Tuesday, March 10, 2015

OPINION. Points for transparency for MultiChoice and for Viacom International Media Networks Africa. Or not. How open is SA's TV biz really?


It remains interesting to me as a journalist covering the TV industry on behalf of viewers, those working in it and those interested in this business, to see how transparent, open and willing to give a straight, honest answer, companies, people and spokespeople paid to communicate on behalf of their brands are. 

Or not.

Last week came the announcement that Top Actor SA, a new local reality show with presenter Zikhona Sodlaka will start on BET on channel 129 on MultiChoice's DStv satellite pay-TV platform apparently early in April.  

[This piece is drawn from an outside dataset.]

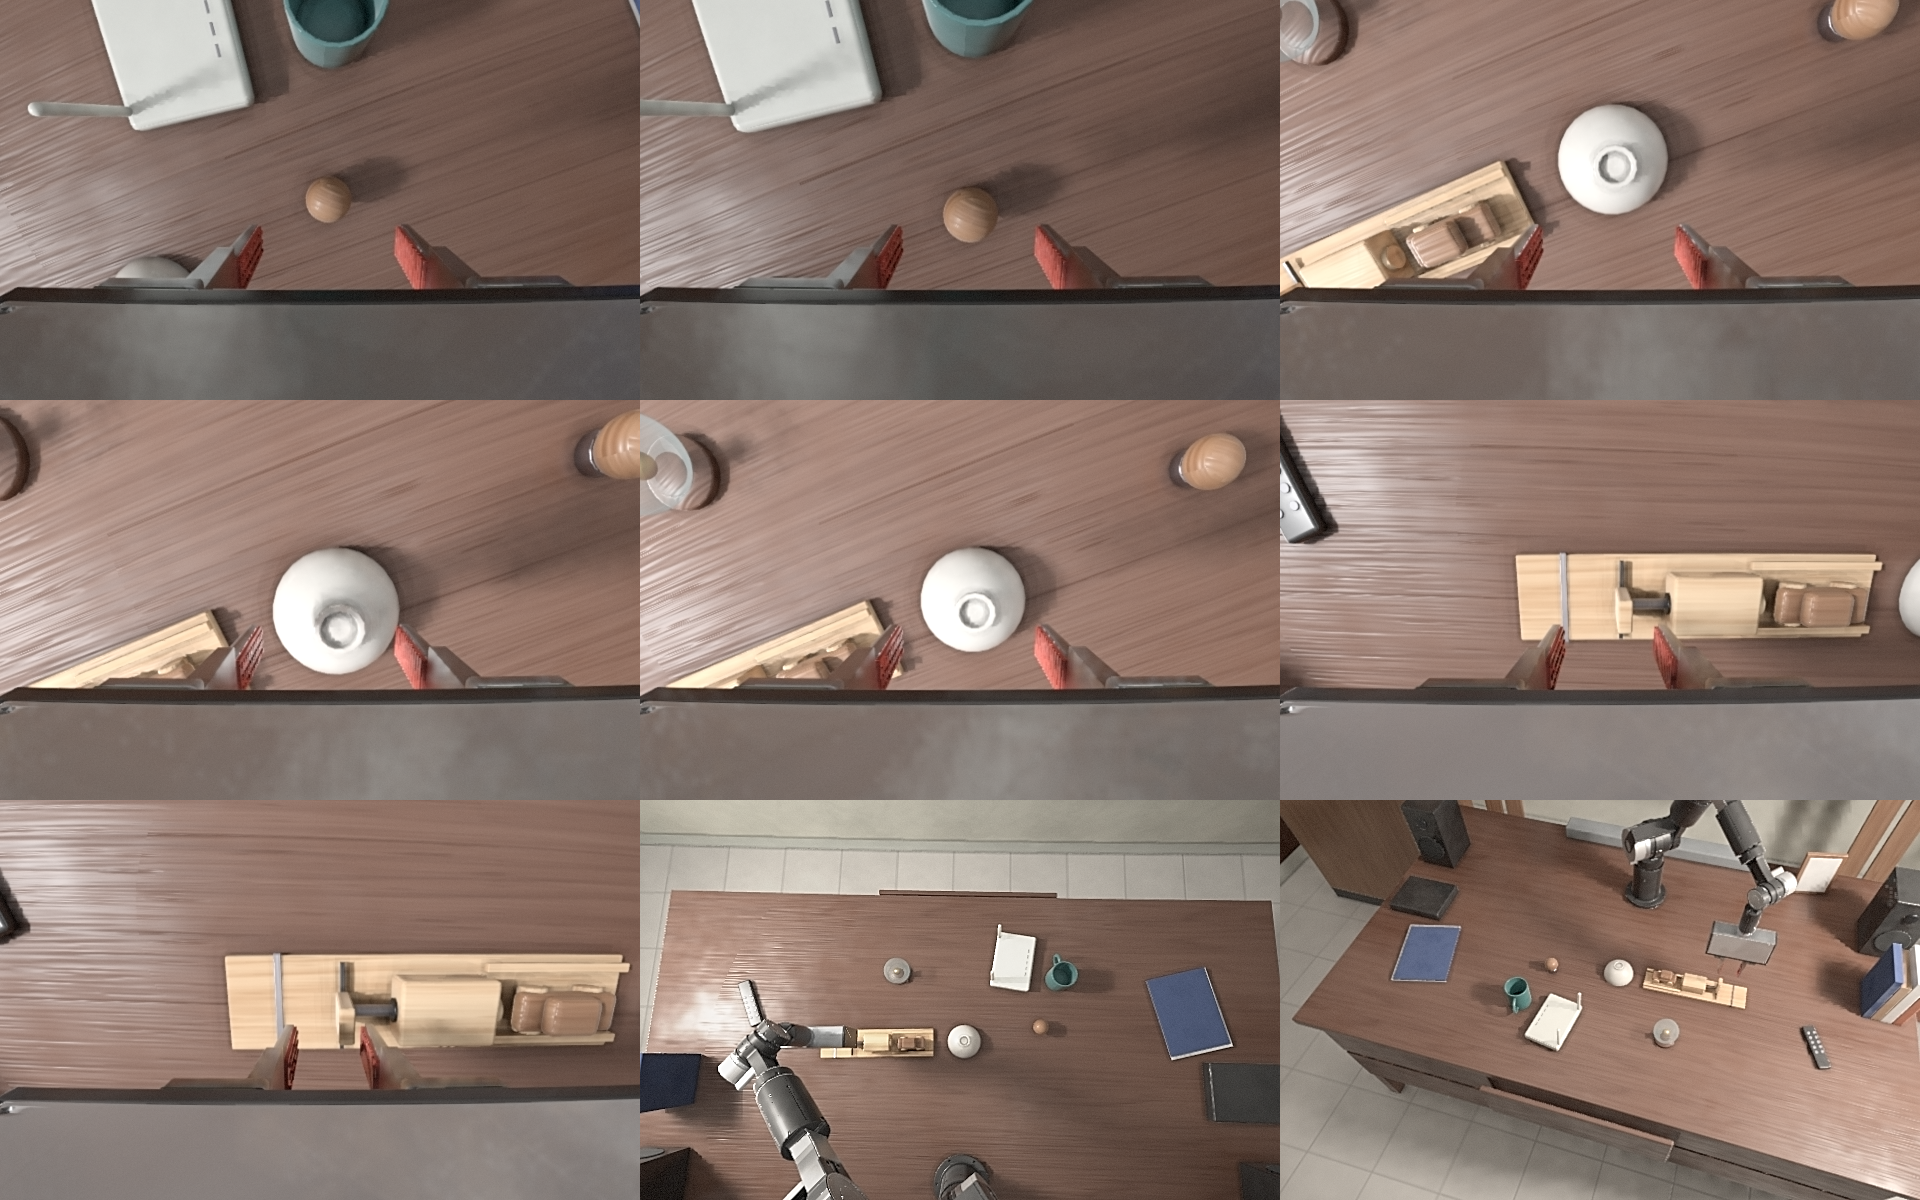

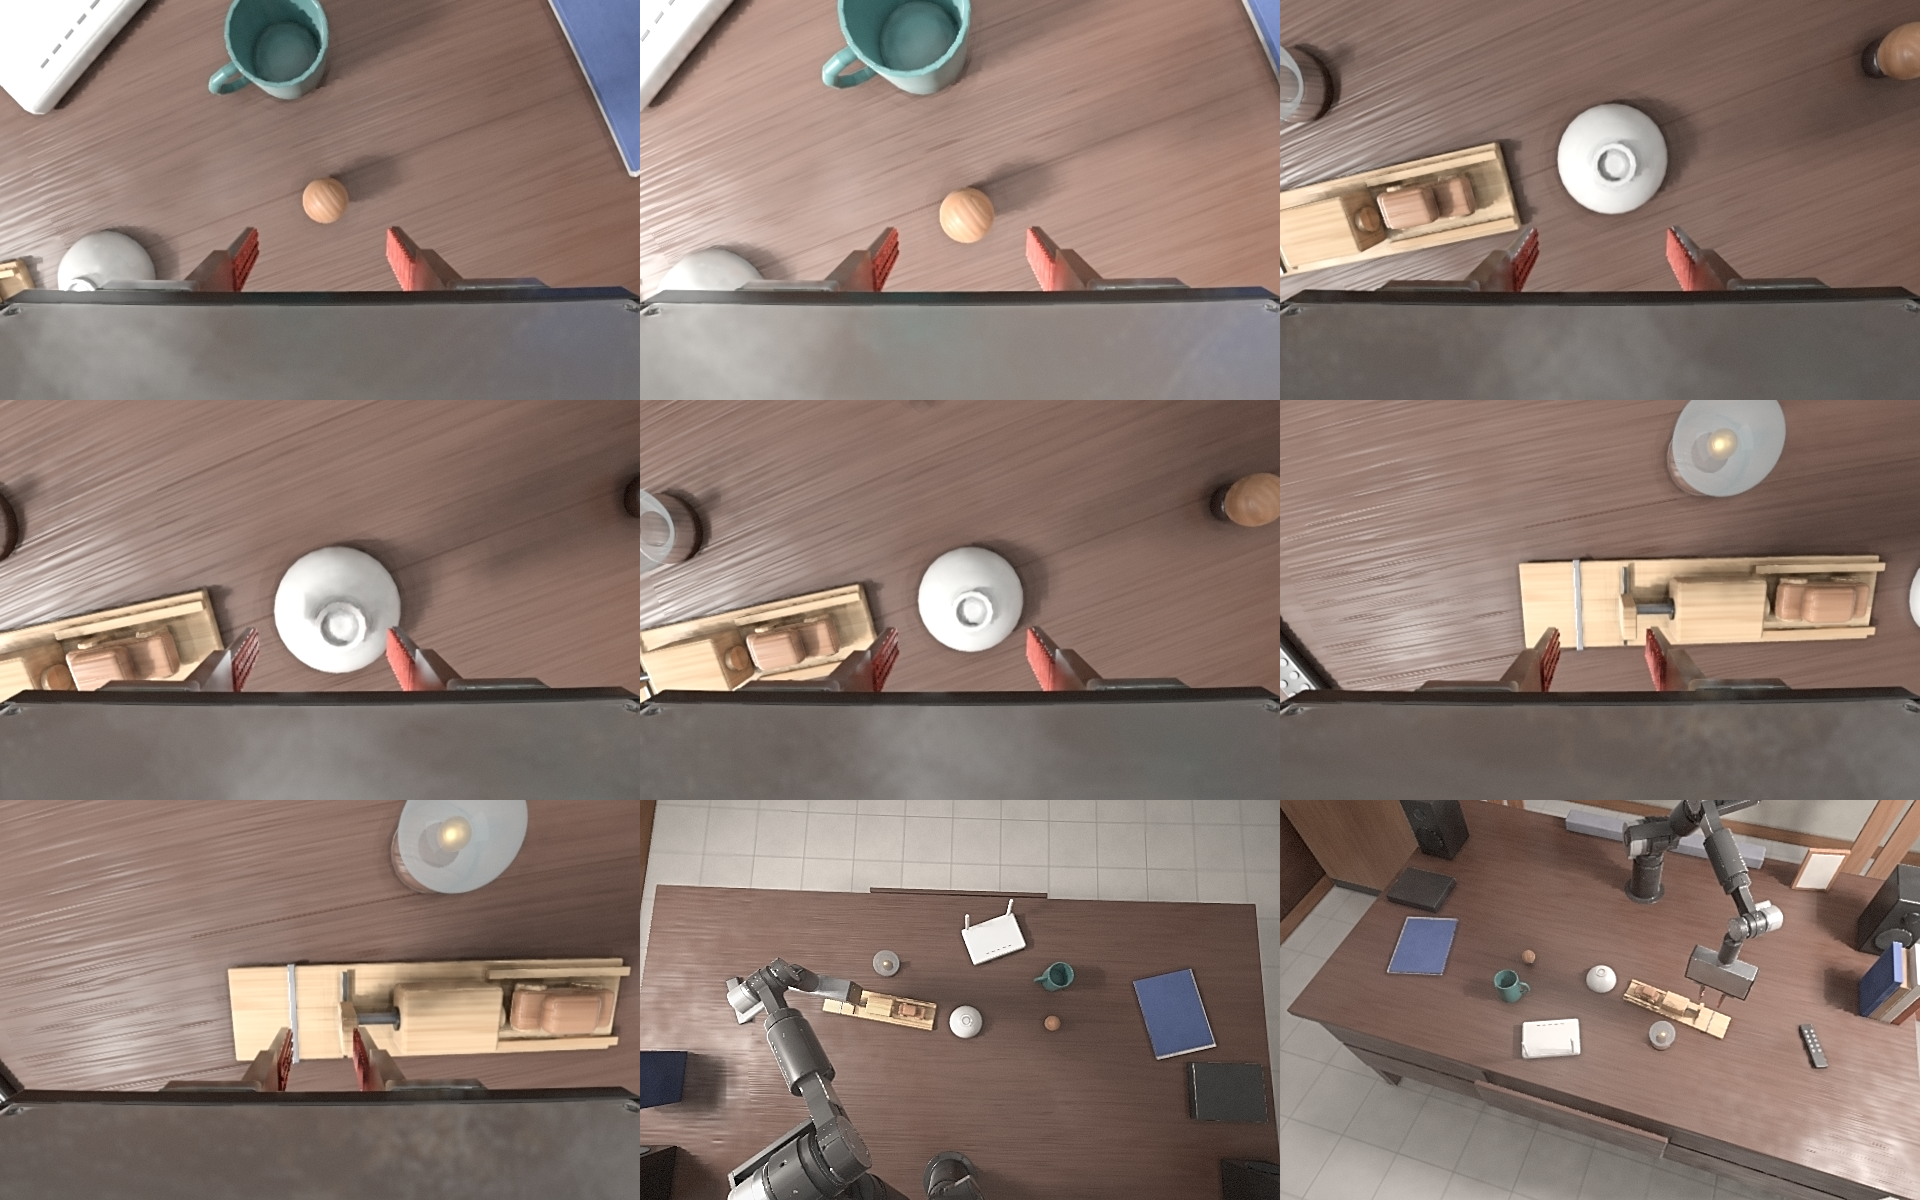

BET International from Viacom International Media Networks Africa (VIMN Africa) is however shown on channel 135, not 129 on MultiChoice's DStv which remains vacant. So I asked both MultiChoice and VIMN Africa about it.

I asked MultiChoice about Top Actor SA produced by Urban Brew Studios, and that, since there isn't a DStv channel on channel 129, whether a new BET channel is being added and how that would be different from the existing BET.

MultiChoice's communications people responded that when there's any announcement to be made about new channels, the press will be informed - the usual stock phrase. 

VIMN Africa's spokesperson Alison Reid was also asked, who told me there's "nothing concrete we can tell you" and that VIMN Africa would prefer that I didn't base any reporting on uncorroborated coverage from third parties.

The interesting and ironic thing here is that is why I'm asking the official spokesperson and people in the first place - who then are not willing to confirm or give the (right) information to a journalist who took the time and effort to track a story and to seek comment through a media enquiry.

Before I was a TV critic and a journalist covering just the TV industry in South Africa, I was a news editor at a magazine and before that one a broadsheet newspaper. Before that I was a general news reporter and even before that a financial journalist.

I've covered almost every industry and every type of beat. 

Not just now, but still - about 15 years later and still writing TV stories - it always remains striking for me how closed, closely-guarded, generally scared, largely opaque, reactive, stone-walling, and overly sensitive South Africa's TV industry at large specifically remains.

Whereas a lot of other sectors and industries are much more responsive to be open - and I know, I've covered them and dealt with them - the TV companies and places and people in South Africa working in TV are mostly not.

The SABC, which used to be much, much better, and its slide, is another great example. The same with TopTV which became StarSat and a range of TV channels from A to Z, the proverbial ANN7 to Zee World. 

Why is giving a journalist who asks you something, an honest, responsive and "real" answer, so difficult for so many?

I have my own ideas of why actual real news and coverage about the TV biz in South Africa is so deplorably bad and its mostly two reasons.

Unlike journalists covering politics and economics asking tough and hard questions, the journalists covering TV are few, not well-informed, more entertainment reporters in it for parties and celebrity access and glam goodie bags, and their coverage more reactive (taking press releases very obediently when issued and dishing it up as news), than pro-actively covering a specific beat and reporting real news. 

It makes communication teams, PR companies and spokespeople working in TV "lazy" or perhaps unaccustomed to actually getting media enquiries that's not based on press releases; and perhaps not used to having marketing or publicity plans being "spoilt" by informed journalists asking questions.

I was taught - and that's also mostly how it happened when I covered the insurance industry, banks, Eskom (when the lights first started to go out), the collapse of Health & Racquet Club and retail - that if you ask something as a journalist, they will give you the most accurate answer they can, because you asked, or because you asked first. 

In TV, trying to track numerous channels, providers, institutions, production companies and people, I have to often ask numerous times. Often getting not even a basic acknowledgement of a media enquiry. Or you're ignored or told off. 

The very least MultiChoice and VIMN Africa could have done with BET was to have said "You know what, that is actually correct, we can't give more information than that, but what is already out there is accurate". 

In South Africa's TV biz, very unlike America, its still mostly a case of whether you ask or not, we will communicate what we want, when we want. Or if we don't like you, or what you're writing, or asking, we will unilaterally "ban" you.

That is not transparency. And that's not good for South Africa's TV biz as a whole.